Opinion
December 11, 1989
Appeal from the Supreme Court, Queens County (LeVine, J.).
Ordered that the judgment is affirmed, with costs.
The petitioner Morton Gruber, an Assistant Principal at the August Martin High School in Jamaica, New York, tripped and fell while walking up a staircase located within the school. The accident occurred on June 1, 1987; however, no application for leave to serve a late notice of claim was made until on or about May 9, 1988. Concluding that the petitioners, Morton Gruber and his wife, had failed to demonstrate any valid excuse for the delay, the Supreme Court denied the application. We affirm.

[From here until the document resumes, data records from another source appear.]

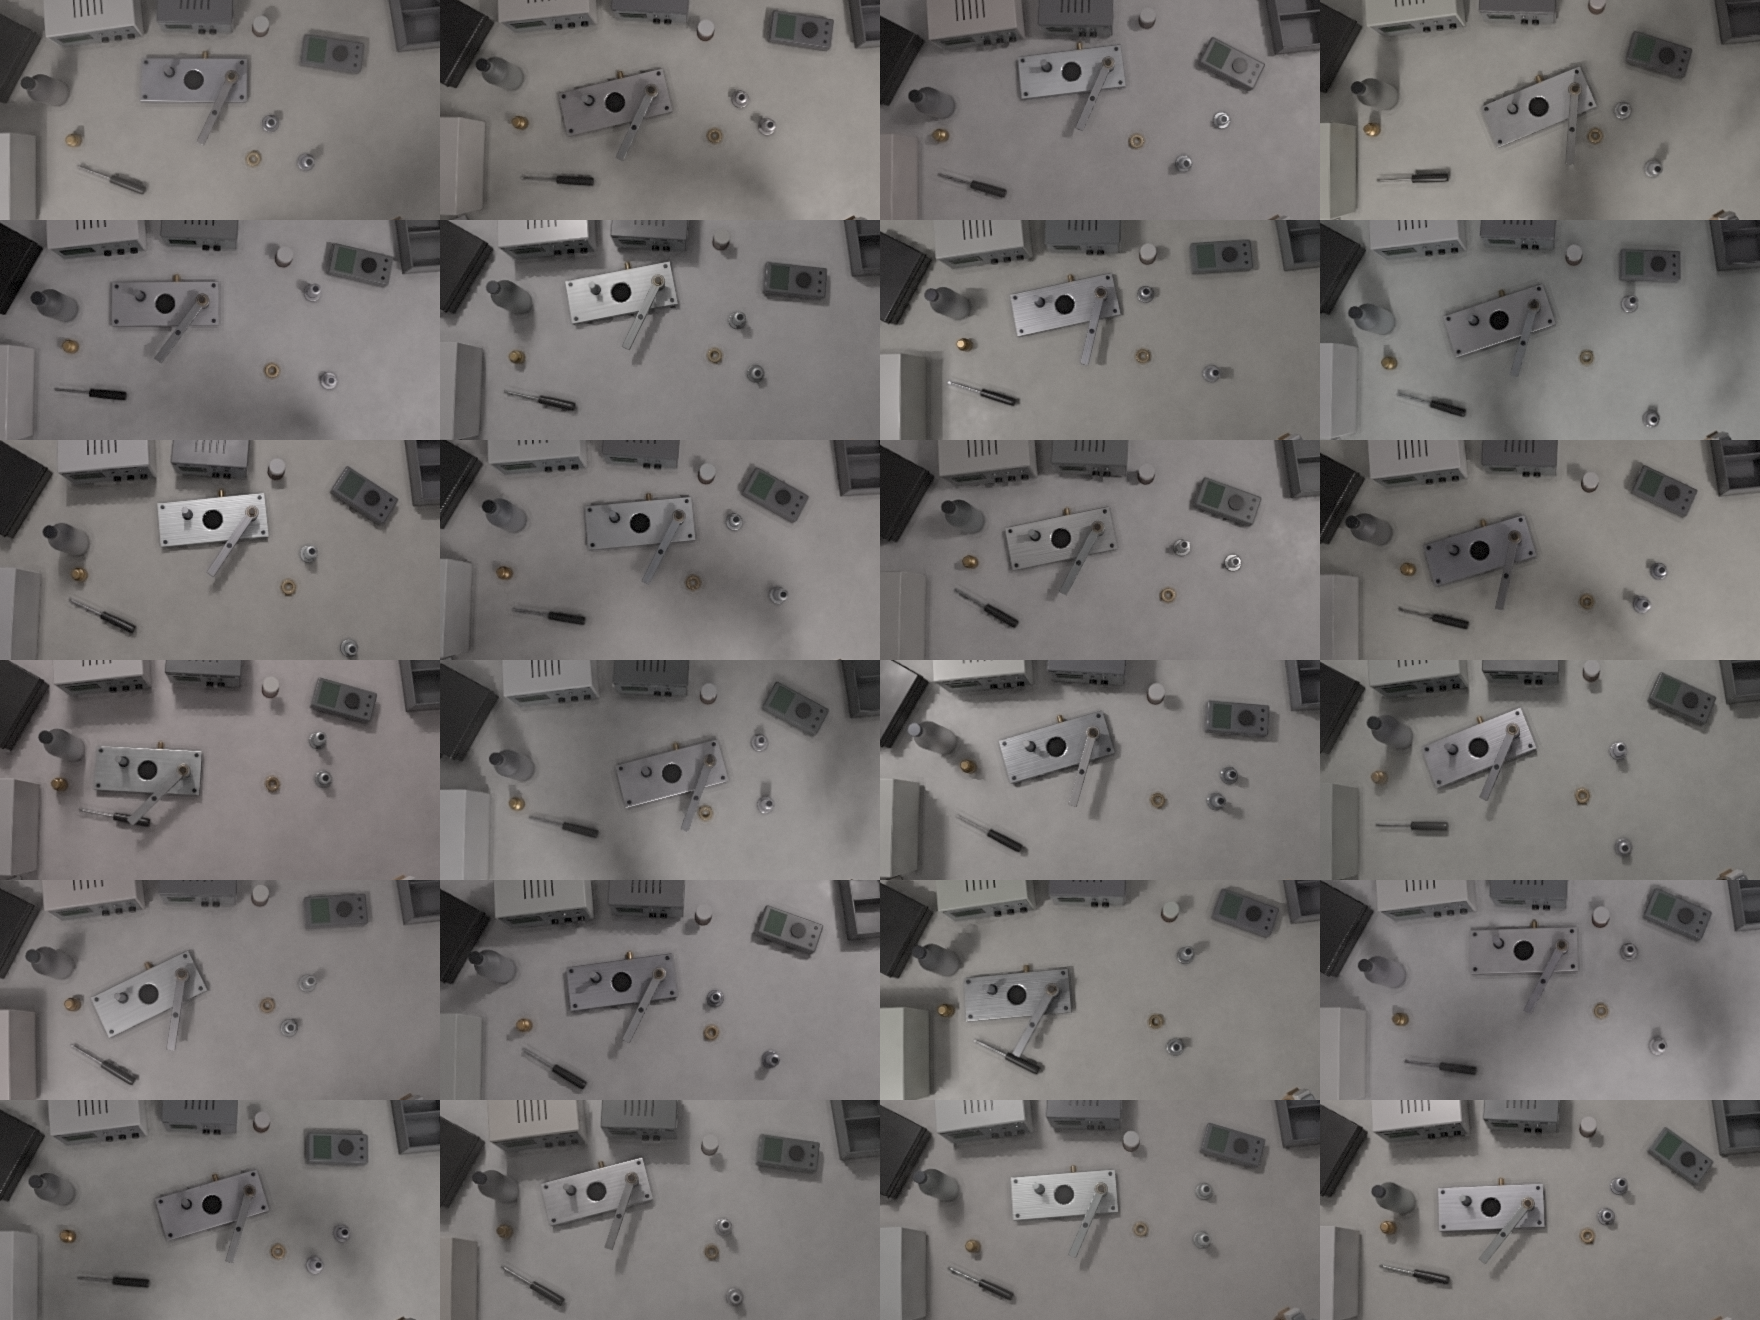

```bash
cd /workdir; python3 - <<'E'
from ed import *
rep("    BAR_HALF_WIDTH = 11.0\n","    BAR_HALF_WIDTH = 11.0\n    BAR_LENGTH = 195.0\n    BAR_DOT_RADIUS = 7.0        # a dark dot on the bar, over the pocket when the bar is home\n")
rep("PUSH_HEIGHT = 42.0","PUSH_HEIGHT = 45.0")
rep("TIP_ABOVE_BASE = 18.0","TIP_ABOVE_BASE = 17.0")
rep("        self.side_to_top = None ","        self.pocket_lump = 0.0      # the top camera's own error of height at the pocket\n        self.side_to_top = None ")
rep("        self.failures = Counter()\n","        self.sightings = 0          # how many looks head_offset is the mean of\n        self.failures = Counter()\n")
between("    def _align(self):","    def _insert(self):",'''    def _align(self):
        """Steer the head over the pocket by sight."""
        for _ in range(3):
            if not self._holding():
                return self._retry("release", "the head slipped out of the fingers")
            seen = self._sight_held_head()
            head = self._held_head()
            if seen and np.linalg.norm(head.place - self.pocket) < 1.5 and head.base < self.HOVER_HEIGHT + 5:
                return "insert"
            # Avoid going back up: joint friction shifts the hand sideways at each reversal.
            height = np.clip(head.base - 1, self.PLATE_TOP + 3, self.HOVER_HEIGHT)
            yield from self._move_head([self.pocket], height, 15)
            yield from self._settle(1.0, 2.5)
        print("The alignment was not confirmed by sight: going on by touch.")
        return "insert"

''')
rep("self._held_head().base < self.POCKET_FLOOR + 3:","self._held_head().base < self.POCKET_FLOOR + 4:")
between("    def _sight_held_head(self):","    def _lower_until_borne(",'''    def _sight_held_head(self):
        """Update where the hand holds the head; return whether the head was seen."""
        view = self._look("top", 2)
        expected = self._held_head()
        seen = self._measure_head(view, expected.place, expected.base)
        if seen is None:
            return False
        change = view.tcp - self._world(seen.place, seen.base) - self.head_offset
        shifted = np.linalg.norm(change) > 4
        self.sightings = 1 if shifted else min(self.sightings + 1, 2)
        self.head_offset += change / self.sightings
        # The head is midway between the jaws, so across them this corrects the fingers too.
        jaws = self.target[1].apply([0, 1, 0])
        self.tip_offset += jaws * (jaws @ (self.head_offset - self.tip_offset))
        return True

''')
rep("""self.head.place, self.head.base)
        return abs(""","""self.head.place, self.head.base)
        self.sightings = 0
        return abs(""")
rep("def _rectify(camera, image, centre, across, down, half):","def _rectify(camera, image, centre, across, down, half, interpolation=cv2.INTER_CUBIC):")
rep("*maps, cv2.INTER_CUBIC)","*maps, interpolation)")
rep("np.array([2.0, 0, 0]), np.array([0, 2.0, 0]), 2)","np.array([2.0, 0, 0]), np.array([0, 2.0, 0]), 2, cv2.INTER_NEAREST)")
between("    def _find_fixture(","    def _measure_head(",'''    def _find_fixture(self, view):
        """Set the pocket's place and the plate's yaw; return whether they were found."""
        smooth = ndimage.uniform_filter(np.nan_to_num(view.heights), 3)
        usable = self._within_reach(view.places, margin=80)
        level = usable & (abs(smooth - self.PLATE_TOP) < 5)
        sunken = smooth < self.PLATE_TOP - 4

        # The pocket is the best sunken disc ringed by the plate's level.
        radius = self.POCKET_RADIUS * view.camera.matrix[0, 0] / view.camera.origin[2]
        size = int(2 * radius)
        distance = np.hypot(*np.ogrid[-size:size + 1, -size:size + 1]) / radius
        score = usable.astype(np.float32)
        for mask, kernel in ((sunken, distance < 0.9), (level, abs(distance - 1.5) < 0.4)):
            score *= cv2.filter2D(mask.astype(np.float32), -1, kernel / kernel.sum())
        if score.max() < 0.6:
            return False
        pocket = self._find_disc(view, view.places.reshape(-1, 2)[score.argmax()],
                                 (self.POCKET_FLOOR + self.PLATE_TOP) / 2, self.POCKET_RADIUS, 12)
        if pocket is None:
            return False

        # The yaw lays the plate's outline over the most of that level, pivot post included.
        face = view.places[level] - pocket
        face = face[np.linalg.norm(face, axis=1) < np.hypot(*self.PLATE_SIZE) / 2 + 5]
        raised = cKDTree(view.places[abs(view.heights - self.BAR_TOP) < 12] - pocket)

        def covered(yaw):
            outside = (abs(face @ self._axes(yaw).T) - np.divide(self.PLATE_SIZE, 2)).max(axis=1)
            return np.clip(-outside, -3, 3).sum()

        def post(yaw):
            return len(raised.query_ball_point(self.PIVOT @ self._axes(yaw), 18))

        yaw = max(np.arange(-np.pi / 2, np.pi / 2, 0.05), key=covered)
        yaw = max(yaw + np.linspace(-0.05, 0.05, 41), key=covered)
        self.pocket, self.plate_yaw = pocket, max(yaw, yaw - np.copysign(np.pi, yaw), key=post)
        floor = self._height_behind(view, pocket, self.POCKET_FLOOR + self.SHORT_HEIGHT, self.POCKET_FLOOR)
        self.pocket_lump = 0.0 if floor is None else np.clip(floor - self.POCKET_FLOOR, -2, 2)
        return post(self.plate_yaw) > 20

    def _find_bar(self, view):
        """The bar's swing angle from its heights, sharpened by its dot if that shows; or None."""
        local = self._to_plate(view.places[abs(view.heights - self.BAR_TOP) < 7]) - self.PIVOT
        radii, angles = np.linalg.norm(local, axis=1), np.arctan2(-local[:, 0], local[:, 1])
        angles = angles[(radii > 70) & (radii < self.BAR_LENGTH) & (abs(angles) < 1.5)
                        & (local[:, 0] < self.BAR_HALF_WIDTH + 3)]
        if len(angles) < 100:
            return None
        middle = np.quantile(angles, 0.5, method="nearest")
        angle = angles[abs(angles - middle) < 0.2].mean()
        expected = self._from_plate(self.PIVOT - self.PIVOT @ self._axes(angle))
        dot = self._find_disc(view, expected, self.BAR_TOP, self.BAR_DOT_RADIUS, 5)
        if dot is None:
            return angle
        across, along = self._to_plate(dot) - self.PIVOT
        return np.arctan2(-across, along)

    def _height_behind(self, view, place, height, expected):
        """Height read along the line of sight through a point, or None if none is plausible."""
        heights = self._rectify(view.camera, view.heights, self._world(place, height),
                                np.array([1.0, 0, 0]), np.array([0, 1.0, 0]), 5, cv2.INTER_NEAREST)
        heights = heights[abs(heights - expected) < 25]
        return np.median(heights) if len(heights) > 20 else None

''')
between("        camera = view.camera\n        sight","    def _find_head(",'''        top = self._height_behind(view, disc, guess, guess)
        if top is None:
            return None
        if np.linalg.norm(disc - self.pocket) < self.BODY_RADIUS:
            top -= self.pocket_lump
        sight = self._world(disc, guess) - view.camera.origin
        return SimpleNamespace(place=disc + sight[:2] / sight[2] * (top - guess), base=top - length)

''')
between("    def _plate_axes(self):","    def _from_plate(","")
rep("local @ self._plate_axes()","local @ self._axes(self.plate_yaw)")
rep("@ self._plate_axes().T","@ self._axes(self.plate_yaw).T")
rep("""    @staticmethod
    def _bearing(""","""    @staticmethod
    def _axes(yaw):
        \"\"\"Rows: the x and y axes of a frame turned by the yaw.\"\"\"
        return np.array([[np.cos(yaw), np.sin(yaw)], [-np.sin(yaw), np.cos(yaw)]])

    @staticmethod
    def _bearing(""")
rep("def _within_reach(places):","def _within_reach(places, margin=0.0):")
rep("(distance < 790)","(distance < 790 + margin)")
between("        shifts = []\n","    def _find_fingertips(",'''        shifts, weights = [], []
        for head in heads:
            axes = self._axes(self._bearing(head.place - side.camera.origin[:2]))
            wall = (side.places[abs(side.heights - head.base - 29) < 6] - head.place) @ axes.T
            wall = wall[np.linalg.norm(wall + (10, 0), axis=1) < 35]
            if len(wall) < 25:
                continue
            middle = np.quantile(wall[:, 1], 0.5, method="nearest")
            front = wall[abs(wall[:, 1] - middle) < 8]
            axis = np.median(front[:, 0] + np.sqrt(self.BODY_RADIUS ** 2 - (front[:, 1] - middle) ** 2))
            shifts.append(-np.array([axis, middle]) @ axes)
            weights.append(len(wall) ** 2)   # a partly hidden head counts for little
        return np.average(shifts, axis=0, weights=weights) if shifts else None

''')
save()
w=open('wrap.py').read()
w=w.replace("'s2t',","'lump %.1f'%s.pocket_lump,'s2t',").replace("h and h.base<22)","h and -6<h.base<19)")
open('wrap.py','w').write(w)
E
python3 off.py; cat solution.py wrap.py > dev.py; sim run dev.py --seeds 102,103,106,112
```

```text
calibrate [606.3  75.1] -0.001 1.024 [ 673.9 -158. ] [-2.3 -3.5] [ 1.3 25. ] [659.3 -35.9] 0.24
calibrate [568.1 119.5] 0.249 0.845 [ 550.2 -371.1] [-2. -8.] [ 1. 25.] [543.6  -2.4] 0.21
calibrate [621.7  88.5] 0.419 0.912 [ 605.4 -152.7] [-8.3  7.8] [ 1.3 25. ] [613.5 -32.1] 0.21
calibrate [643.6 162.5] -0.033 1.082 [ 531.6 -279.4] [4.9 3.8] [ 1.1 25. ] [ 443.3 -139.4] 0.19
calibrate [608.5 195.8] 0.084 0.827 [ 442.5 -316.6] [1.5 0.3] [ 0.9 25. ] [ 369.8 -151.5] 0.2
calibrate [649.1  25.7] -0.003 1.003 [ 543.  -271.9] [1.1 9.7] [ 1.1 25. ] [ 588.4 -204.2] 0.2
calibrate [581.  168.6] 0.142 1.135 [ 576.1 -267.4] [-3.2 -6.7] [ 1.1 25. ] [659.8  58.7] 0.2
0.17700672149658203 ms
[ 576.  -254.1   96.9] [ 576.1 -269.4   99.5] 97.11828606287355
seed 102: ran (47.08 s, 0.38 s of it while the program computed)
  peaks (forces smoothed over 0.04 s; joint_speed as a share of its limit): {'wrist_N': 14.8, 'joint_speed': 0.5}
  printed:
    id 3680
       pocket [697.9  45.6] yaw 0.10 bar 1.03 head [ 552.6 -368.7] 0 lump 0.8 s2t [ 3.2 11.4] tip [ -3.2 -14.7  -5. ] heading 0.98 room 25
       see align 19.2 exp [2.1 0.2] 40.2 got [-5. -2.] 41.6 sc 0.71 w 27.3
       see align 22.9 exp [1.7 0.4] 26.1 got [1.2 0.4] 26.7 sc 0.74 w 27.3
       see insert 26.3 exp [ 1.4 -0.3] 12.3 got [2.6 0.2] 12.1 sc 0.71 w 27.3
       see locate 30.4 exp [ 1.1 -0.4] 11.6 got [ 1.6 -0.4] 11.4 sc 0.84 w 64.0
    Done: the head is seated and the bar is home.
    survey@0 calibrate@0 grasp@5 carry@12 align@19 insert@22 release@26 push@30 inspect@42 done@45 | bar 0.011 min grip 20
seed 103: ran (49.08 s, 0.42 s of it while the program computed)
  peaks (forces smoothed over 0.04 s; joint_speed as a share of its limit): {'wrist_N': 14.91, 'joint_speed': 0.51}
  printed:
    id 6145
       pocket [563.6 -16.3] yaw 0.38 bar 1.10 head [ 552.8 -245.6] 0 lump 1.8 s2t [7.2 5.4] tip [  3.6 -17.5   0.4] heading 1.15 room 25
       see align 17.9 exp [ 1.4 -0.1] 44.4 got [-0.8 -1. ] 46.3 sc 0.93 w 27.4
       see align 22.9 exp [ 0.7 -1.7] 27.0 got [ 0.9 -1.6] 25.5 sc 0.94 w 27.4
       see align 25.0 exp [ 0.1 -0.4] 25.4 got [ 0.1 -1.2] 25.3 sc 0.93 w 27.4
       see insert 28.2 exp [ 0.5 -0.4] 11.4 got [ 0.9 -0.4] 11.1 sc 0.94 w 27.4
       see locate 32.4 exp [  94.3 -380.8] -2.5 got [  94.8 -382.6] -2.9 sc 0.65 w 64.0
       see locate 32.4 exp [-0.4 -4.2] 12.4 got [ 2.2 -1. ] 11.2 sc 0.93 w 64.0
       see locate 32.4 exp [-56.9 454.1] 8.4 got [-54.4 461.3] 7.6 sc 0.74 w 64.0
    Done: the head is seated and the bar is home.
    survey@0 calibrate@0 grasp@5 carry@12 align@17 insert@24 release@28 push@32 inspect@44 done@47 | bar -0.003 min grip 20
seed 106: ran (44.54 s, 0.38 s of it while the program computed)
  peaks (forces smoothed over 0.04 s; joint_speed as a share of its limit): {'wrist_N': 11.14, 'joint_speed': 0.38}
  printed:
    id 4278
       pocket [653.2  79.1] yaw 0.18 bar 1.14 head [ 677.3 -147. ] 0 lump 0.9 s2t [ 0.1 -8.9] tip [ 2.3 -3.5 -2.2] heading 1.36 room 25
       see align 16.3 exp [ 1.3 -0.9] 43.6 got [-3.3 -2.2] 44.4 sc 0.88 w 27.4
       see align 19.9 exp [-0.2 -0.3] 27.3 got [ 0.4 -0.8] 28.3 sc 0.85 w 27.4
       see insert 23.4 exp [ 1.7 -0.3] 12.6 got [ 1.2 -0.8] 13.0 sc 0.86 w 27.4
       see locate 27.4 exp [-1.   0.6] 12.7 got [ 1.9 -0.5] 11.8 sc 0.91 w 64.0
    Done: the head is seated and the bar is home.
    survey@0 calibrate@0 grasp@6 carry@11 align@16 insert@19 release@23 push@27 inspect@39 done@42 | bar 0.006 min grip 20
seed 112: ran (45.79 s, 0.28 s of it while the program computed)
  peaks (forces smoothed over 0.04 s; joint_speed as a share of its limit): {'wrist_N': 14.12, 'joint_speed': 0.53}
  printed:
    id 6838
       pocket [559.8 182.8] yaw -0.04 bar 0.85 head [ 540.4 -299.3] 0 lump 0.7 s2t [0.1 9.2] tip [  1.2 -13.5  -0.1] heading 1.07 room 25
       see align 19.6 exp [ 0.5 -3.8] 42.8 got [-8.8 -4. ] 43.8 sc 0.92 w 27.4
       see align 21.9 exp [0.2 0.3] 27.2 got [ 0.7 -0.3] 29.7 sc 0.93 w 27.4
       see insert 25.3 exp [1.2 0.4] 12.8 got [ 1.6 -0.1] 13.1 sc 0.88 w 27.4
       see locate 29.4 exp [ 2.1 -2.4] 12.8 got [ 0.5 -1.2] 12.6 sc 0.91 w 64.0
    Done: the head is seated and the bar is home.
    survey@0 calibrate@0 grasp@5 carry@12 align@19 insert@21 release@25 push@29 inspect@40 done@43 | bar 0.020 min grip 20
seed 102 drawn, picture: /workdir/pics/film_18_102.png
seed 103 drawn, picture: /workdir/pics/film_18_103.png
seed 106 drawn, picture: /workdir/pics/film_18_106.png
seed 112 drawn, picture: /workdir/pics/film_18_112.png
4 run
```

Whether to grant the relief requested by the petitioner is a question committed to the sound discretion of the court (see generally, Matter of Chmielewski v City of New York, 61 N.Y.2d 1010; cf., Zarrello v City of New York, 61 N.Y.2d 628). The Supreme Court did not exercise its discretion in an improvident manner when it denied the petitioners' application on the basis that no adequate excuse for the delay had been demonstrated (see generally, Matter of D'Andrea v City of Glen Cove Pub. Schools, 143 A.D.2d 747; see also, Matter of Cali [County of Suffolk], 132 A.D.2d 555; Matter of Perry v City of New York, 133 A.D.2d 692; Matter of Salo v Board of Educ., 117 A.D.2d 922; Matter of Morgan v City of Elmira, 115 A.D.2d 885). Thompson, J.P., Bracken, Rubin and Spatt, JJ., concur.